Gary Schmidt has had something of a peripatetic musical career. Growing up in south St. Louis County, he played in pop-punk and grindcore bands before shipping off to college. While enrolled at Southeast Missouri State in Cape Girardeau, he jammed off and on with a bassist and drummer that would later form the local band Lightrider. Grad school in Kentucky was focused on working toward his master's in social work, but while there, he crossed paths with the Cincinnati-based indie band Pomegranates, and that relationship would prove crucial to his future endeavors.
Schmidt is feeling settled, at least for now: He has recently moved to Dogtown and continues to play guitar in Lightrider, which he describes as "more on the emo side of things, with a little of that post-rock vibe, more open and ambient and spacey." He plays alongside his old SEMO pals Tim Schrieber and Jesse Kemling, but he notes his role is more supporting than guiding: "For the first two years of me playing music in St. Louis, I had to put my own style of music on the back burner."

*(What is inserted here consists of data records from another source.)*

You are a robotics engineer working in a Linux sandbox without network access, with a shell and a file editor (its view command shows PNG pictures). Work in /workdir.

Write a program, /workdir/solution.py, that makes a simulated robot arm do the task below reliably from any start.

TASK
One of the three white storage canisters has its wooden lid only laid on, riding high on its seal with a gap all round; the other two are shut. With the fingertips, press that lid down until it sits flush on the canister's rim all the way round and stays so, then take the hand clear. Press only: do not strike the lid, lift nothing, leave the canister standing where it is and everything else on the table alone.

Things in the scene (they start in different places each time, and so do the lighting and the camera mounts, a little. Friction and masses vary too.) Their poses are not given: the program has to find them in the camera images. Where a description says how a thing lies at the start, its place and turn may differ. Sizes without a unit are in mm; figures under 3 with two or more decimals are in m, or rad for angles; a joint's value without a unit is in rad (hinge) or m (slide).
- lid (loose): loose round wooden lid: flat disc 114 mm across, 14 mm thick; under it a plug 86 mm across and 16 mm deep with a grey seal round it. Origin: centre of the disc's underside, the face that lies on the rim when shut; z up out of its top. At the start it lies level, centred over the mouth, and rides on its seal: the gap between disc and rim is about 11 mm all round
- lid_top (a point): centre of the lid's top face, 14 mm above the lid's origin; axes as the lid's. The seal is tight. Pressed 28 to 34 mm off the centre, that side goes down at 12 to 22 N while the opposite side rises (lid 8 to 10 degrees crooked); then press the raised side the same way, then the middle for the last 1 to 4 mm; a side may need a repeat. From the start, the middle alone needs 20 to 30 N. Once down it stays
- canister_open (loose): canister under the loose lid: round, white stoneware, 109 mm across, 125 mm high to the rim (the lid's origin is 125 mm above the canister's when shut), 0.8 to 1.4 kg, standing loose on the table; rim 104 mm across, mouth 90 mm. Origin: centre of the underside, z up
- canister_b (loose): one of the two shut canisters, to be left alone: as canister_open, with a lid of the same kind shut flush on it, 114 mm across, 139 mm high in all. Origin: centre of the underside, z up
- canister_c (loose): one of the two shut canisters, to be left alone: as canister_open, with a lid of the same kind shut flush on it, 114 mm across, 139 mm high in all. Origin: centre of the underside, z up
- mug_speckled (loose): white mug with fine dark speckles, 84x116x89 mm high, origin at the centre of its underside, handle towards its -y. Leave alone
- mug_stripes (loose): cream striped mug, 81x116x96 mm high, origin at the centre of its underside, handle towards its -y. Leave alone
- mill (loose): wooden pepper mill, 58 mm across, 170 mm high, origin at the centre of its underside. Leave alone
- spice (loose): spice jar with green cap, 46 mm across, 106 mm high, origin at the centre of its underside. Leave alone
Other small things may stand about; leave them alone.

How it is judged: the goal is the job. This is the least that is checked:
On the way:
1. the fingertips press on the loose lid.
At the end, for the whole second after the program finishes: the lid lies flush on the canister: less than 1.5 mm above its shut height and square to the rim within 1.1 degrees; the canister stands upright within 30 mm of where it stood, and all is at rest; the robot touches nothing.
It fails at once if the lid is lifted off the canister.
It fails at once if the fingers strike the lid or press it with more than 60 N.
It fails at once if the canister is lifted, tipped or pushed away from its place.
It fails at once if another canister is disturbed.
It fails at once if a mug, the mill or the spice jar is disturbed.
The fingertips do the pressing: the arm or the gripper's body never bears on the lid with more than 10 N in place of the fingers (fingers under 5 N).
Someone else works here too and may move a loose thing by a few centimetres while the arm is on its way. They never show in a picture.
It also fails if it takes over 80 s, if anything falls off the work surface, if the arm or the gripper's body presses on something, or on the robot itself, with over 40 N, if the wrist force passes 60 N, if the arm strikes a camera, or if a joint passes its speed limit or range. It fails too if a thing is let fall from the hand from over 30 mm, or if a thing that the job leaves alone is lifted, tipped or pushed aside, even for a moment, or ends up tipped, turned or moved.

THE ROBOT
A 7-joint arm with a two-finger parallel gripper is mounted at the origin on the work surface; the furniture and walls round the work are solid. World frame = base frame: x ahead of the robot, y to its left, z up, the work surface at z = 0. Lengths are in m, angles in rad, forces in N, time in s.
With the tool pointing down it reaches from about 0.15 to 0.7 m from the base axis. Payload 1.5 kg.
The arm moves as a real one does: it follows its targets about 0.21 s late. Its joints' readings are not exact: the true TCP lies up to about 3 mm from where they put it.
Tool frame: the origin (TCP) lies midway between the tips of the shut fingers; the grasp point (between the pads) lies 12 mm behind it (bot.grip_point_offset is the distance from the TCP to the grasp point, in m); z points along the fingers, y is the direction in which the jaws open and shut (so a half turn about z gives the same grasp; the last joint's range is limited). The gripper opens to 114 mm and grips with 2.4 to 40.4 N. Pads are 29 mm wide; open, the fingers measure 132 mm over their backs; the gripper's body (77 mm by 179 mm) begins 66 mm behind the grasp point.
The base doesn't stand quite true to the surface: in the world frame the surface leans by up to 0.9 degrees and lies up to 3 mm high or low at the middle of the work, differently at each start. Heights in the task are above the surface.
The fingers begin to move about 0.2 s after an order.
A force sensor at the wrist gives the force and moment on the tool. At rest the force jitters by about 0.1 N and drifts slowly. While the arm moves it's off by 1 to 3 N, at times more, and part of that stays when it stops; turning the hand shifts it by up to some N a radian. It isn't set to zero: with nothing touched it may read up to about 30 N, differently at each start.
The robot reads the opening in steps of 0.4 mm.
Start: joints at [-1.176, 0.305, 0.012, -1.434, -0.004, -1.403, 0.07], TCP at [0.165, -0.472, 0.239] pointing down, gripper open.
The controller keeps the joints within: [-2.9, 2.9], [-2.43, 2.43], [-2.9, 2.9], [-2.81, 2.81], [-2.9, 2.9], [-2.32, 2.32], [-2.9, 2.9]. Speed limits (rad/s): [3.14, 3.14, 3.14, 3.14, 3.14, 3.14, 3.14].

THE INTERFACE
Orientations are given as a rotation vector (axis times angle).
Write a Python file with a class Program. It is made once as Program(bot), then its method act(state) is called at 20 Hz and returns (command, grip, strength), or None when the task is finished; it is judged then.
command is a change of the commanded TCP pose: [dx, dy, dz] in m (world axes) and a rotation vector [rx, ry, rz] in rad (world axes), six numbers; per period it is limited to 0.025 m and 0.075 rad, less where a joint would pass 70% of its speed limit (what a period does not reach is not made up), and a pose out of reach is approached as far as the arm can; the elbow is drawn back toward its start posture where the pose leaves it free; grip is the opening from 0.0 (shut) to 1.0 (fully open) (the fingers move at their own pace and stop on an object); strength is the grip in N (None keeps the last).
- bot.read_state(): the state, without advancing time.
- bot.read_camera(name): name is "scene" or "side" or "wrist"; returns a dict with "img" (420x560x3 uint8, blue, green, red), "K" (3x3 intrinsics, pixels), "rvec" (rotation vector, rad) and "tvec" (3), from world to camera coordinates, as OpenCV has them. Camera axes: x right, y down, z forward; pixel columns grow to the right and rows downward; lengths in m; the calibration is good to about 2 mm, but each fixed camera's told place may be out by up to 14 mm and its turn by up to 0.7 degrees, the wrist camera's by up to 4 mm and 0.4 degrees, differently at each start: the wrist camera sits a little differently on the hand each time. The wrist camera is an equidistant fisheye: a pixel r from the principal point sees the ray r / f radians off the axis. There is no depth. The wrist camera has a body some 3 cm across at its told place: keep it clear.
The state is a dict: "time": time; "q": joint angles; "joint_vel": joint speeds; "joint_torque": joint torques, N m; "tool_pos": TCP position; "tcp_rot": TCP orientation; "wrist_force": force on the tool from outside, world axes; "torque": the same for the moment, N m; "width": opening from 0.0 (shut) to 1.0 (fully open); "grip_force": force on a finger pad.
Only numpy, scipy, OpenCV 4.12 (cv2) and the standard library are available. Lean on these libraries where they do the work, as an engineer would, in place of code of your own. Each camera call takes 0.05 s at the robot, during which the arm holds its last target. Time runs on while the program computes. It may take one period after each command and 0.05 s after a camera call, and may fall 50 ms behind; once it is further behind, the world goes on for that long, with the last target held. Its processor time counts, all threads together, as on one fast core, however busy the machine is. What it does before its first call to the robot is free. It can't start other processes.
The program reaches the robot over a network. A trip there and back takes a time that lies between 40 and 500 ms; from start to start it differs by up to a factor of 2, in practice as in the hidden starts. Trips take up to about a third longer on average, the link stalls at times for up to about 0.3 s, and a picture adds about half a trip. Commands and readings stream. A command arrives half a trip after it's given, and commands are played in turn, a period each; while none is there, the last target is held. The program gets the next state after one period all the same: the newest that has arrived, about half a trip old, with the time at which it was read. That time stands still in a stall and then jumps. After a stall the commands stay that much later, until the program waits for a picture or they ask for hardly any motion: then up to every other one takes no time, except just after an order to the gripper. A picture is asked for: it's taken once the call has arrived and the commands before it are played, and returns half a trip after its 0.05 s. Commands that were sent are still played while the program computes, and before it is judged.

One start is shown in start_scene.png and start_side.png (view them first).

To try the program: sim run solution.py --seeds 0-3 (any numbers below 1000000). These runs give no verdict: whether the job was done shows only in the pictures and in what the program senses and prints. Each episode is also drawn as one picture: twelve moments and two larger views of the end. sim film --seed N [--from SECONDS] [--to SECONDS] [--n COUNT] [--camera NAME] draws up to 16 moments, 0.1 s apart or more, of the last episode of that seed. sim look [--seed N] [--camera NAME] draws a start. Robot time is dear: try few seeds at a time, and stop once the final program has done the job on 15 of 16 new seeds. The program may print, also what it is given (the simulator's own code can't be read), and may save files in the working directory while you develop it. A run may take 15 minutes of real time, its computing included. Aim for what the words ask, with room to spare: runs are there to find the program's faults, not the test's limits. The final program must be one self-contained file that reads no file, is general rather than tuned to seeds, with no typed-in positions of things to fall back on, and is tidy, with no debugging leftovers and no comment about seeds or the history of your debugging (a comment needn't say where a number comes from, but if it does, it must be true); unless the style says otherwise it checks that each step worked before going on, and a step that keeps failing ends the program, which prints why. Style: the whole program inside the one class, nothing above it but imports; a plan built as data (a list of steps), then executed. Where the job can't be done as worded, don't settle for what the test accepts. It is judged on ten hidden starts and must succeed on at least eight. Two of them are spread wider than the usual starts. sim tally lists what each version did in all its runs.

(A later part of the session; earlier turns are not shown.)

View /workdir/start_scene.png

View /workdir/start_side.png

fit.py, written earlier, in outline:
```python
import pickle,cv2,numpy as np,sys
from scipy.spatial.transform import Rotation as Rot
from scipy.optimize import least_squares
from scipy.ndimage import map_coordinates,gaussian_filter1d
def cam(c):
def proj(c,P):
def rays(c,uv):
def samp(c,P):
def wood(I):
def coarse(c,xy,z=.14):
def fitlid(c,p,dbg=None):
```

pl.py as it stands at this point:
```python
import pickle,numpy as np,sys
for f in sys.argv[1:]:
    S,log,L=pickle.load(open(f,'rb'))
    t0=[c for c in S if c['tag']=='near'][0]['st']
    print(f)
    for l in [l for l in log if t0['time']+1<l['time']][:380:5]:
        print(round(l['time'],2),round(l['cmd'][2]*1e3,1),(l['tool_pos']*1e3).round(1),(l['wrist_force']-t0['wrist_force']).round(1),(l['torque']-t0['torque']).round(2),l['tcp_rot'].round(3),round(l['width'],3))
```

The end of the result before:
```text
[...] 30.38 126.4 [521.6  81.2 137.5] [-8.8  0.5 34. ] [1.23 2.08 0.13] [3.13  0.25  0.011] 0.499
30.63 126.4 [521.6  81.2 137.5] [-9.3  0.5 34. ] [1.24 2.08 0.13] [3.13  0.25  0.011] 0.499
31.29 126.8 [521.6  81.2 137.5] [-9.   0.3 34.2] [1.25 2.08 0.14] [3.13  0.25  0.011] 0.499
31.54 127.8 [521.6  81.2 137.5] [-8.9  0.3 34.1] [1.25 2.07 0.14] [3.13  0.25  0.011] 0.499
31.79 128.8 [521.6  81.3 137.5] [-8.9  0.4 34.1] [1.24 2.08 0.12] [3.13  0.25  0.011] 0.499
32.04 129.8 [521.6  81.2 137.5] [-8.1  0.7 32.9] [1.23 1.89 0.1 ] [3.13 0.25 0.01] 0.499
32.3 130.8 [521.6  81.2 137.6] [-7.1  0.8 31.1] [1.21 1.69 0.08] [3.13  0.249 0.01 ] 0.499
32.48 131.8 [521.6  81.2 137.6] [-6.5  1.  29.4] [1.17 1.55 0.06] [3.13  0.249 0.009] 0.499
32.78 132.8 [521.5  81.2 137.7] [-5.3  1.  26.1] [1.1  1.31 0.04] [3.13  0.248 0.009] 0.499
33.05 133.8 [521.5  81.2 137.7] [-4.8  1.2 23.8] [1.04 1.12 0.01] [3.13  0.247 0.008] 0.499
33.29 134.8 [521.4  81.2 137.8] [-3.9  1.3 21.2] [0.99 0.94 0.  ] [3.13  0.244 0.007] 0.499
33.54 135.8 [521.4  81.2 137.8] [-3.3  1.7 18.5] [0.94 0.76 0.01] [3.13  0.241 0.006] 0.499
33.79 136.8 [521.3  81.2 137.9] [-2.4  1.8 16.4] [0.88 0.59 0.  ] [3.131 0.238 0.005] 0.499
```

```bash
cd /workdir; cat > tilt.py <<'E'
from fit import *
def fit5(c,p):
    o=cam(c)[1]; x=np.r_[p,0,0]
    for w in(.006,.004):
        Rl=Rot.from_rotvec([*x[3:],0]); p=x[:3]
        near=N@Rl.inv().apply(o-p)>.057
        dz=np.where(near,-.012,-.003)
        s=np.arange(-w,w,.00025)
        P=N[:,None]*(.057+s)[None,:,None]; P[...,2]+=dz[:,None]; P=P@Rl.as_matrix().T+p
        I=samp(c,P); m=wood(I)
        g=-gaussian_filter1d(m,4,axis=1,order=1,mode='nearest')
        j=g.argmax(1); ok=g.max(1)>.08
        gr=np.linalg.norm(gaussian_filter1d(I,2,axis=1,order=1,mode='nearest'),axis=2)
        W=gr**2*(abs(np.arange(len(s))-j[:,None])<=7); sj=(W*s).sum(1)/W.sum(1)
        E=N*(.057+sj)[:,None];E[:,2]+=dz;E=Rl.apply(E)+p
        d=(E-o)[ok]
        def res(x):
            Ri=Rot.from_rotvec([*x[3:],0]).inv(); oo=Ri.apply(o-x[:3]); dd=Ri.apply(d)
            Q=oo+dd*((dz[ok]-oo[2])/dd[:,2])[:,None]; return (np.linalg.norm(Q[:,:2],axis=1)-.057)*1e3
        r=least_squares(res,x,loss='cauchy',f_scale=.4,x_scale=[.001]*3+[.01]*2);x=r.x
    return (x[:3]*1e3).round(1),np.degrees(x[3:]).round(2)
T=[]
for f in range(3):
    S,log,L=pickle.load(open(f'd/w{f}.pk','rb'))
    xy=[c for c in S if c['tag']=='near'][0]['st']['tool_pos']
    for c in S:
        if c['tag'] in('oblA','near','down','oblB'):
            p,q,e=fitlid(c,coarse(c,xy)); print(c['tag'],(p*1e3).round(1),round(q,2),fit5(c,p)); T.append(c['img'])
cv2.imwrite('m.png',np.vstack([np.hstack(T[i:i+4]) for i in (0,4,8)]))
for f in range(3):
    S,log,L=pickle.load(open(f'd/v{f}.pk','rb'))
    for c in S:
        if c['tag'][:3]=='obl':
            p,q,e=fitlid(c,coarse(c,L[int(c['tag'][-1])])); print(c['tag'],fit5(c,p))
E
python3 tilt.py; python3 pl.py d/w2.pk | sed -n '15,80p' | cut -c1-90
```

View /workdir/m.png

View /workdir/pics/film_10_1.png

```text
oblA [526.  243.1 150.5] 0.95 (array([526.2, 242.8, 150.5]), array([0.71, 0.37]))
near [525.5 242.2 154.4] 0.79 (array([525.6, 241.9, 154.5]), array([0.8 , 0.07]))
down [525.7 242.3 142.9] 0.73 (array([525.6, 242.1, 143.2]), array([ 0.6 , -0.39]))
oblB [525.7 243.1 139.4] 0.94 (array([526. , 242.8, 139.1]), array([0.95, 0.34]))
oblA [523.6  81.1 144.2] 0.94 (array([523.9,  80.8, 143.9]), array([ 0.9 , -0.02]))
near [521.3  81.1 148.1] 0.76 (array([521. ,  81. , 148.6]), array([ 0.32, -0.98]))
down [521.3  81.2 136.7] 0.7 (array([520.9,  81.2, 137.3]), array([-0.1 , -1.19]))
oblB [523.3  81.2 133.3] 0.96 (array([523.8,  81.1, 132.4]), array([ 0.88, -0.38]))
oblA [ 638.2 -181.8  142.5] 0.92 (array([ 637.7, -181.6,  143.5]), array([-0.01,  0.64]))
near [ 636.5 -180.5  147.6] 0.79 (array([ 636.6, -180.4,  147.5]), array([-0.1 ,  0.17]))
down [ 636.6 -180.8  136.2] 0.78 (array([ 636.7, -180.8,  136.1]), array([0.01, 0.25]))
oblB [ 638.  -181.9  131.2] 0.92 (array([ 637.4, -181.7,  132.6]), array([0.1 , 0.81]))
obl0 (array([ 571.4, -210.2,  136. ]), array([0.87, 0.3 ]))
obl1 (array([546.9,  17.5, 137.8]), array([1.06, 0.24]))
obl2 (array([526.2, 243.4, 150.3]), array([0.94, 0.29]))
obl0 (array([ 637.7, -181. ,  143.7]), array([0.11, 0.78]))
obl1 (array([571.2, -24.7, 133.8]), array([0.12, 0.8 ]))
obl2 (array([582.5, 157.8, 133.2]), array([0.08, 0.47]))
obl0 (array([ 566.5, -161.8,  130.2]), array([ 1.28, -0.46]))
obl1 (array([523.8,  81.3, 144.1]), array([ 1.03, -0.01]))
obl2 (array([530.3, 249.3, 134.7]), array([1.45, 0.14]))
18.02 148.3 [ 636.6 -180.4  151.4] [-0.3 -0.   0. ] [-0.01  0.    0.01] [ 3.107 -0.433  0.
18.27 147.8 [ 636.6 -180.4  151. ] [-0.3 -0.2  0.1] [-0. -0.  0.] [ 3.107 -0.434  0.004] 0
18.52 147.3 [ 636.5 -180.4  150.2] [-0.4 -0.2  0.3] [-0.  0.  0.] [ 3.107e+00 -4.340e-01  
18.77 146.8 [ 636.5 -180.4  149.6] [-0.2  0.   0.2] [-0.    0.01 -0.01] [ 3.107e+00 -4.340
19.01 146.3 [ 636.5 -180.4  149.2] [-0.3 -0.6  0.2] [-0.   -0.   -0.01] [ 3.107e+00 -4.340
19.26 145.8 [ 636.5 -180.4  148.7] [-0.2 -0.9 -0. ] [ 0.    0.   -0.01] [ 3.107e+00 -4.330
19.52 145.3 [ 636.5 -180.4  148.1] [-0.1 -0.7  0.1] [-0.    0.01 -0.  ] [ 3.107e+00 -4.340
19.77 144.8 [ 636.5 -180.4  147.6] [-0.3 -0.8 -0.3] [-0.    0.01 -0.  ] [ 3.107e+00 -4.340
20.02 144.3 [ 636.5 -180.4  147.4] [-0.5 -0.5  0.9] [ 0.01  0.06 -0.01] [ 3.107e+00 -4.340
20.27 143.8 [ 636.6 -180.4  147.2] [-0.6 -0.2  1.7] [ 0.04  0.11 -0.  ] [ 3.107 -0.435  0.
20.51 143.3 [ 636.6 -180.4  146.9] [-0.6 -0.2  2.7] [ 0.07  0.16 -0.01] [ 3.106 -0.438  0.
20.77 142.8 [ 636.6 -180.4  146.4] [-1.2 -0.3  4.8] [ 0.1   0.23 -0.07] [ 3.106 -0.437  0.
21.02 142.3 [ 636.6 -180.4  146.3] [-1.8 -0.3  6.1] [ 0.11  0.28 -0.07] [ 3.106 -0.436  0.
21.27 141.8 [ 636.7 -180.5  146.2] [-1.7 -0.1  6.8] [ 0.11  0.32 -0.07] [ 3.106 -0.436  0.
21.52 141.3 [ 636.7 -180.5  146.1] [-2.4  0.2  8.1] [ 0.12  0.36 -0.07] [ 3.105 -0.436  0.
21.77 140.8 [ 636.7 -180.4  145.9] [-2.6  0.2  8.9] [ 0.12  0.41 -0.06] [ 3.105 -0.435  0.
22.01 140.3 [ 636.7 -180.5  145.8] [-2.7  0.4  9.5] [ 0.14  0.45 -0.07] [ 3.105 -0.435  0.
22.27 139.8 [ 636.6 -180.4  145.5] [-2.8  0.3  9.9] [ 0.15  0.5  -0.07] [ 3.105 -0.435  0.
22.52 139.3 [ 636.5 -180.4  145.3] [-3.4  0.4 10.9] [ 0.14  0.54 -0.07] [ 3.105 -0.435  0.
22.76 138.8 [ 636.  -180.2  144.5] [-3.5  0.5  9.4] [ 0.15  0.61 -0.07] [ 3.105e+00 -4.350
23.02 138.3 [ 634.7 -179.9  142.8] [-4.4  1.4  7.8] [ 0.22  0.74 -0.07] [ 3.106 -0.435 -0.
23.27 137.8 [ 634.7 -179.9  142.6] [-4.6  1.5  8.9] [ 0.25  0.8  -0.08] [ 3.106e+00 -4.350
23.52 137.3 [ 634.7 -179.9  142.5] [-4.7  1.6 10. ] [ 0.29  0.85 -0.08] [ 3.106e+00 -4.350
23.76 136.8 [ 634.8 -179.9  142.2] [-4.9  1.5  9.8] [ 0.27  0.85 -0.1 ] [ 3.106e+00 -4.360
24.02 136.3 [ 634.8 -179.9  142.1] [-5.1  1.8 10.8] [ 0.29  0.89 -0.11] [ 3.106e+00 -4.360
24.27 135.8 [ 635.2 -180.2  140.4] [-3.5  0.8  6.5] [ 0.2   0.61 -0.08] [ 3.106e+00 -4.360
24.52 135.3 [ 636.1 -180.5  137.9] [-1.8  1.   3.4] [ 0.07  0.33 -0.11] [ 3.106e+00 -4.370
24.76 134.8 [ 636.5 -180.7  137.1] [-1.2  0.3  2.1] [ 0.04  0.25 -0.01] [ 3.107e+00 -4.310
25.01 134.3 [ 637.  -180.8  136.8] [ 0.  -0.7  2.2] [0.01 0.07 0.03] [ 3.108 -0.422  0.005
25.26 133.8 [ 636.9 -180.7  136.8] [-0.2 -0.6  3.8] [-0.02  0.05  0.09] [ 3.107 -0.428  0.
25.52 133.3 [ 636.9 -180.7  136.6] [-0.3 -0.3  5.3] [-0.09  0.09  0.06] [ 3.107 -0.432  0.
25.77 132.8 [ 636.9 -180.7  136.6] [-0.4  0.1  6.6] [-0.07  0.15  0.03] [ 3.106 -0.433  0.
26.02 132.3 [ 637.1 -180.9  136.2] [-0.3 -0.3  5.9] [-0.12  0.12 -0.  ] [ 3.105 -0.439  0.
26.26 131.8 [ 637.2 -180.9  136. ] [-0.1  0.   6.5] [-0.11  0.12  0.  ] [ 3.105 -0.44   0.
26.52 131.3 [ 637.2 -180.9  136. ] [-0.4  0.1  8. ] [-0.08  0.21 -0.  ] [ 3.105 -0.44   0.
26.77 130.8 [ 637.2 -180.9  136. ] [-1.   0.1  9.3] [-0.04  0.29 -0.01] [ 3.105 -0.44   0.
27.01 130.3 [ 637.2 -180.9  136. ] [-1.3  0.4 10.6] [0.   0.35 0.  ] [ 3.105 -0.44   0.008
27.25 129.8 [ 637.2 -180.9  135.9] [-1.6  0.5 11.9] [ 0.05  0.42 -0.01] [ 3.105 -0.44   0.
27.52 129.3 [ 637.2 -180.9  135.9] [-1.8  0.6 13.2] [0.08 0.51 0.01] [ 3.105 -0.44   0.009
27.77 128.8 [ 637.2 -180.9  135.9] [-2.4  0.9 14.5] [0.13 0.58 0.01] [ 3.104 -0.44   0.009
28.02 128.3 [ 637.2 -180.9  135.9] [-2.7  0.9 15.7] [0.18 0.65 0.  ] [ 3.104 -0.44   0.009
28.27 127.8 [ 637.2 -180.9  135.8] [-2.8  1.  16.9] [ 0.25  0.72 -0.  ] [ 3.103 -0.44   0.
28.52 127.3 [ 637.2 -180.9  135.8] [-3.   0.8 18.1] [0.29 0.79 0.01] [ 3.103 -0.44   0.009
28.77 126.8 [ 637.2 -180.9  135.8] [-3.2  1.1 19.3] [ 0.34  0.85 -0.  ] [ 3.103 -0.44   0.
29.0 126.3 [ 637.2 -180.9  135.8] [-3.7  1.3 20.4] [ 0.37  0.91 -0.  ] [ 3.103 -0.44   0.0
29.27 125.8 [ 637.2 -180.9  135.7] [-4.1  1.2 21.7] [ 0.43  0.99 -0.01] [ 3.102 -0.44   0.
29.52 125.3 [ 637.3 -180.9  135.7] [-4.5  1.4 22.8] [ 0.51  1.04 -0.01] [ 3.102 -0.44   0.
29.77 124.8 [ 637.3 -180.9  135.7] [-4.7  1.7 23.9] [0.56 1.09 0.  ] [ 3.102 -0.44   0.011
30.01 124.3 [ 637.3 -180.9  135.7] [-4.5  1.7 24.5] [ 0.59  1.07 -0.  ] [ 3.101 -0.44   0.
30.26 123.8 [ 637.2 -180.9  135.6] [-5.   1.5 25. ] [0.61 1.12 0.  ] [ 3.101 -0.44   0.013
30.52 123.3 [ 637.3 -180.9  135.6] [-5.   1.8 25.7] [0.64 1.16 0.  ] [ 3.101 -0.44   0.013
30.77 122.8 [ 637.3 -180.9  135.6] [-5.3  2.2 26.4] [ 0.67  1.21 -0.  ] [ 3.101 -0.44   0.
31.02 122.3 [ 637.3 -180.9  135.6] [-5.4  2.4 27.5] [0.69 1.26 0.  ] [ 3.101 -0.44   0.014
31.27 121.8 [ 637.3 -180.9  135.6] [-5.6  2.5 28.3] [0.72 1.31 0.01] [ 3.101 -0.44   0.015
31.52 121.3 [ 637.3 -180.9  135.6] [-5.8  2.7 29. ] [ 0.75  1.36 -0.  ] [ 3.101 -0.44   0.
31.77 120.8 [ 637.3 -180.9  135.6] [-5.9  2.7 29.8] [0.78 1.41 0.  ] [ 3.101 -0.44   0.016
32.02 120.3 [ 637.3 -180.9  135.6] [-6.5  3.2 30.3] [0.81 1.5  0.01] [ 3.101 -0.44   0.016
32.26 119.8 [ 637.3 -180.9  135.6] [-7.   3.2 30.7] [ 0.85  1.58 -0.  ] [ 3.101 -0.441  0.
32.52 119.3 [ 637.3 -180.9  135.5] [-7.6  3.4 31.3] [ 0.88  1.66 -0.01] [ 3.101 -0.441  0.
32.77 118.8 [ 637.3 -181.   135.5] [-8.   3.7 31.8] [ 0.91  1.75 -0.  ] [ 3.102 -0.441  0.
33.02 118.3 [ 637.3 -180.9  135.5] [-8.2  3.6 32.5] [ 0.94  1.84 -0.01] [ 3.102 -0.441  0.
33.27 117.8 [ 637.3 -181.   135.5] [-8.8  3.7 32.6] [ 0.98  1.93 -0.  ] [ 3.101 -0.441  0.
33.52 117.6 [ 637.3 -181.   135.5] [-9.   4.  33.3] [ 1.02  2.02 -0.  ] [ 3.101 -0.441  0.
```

That has begun to shift with the recent release of a promising three-song EP from his project Macaroon Afterparty, which pairs his sweetly sung lines with well-crafted and smartly produced indie rock. Opening track "Feel Right" has just enough reverb to make the guitar plucks ring out and enough swirling ambience to tread the line between euphoria and unease. Schmidt's delicate, layered vocals serve as the song's emotional and harmonic ballast.
To make the EP, titled Pastry Police, Schmidt relied on his friendship with the guys in Pomegranates and decamped to Ohio to work on the recordings. "The drummer Jake [Merritt] put together a studio, Sabbath Recording, and he had a band he wanted me to work with," Schmidt says. "I wrote most of everything, and they brought it to life. He brought the most out of these songs."
His trips to Ohio brought out the bright and muted colors in his songs, but it was a cheekily named paint swatch that gave his project its name. "I was looking through a color palette and found one called Macaroon Party," he recalls. As band names go, though, he found it "a little too sleek."
"The music sounded more like an after-party to me," Schmidt says.
Let's get a delicious bit of nomenclature out of the way: A macaron is a delicate, sandwich-like confection that is often pastel-colored and usually found at high teas or bridal parties; a macaroon is a coconut-based cookie, much more roughly hewn than its dainty French counterpart.
Even at this early stage in his musical career, Schmidt has had to defend the name of the project and the cookie-based confusion (which is exacerbated somewhat by using a tray of the colorful macarons as the album artwork). After releasing lead single "Feel Right," an internet commenter was quick to school Schmidt on the monumental difference that the second "o" in "macaroon" can make.
"That's part of why I named it Pastry Police," Schmidt says. "I think that kind of clears it up that there's a discrepancy there."
Schmidt notes that these three introductory songs each strike a different pose; they are connected by his voice and delivery but stake out distinct sonic territory, from moody ballads to more propulsive pop.
"Each song, I was listening to different music and feeling different things," he continues. "It was an introspective and turbulent time, and I'm glad I have a record of that. It was the external product of all these changing parts."
A therapist by trade, Schmidt says that the songs are personal without being diaristic. A few ruminate on love and loss, and the songwriting process caused him to "look inward at what mattered to me most."
"I talk in therapy a lot about how people need an outlet for their emotions, and I had to practice what I preach."
While Pastry Police is out now and available on streaming platforms, Schmidt is still in the early stages of putting a live band together. So far he has enlisted Justin Mills, the local amplifier builder behind Mills Custom Amps, to play in an eventual live band.
Mills says he was a fan of Schmidt's through his work in Lightrider as well as his songwriting. "When I heard Macaroon Afterparty's styling a dreamy groove based around a more pop sensibility, I was really excited to see how Gary would sculpt that sound," Mills says.
Schmidt has also linked up with a few other local musicians to collaborate on his own material, including Foxing's Eric Hudson, who contributed to what Schmidt describes as a "more synthetic" pop song that should be out this winter.
"I'm definitely looking for more collaborators to be a part of this process," Schmidt says. "I am looking to build and be a part of this greater musical community."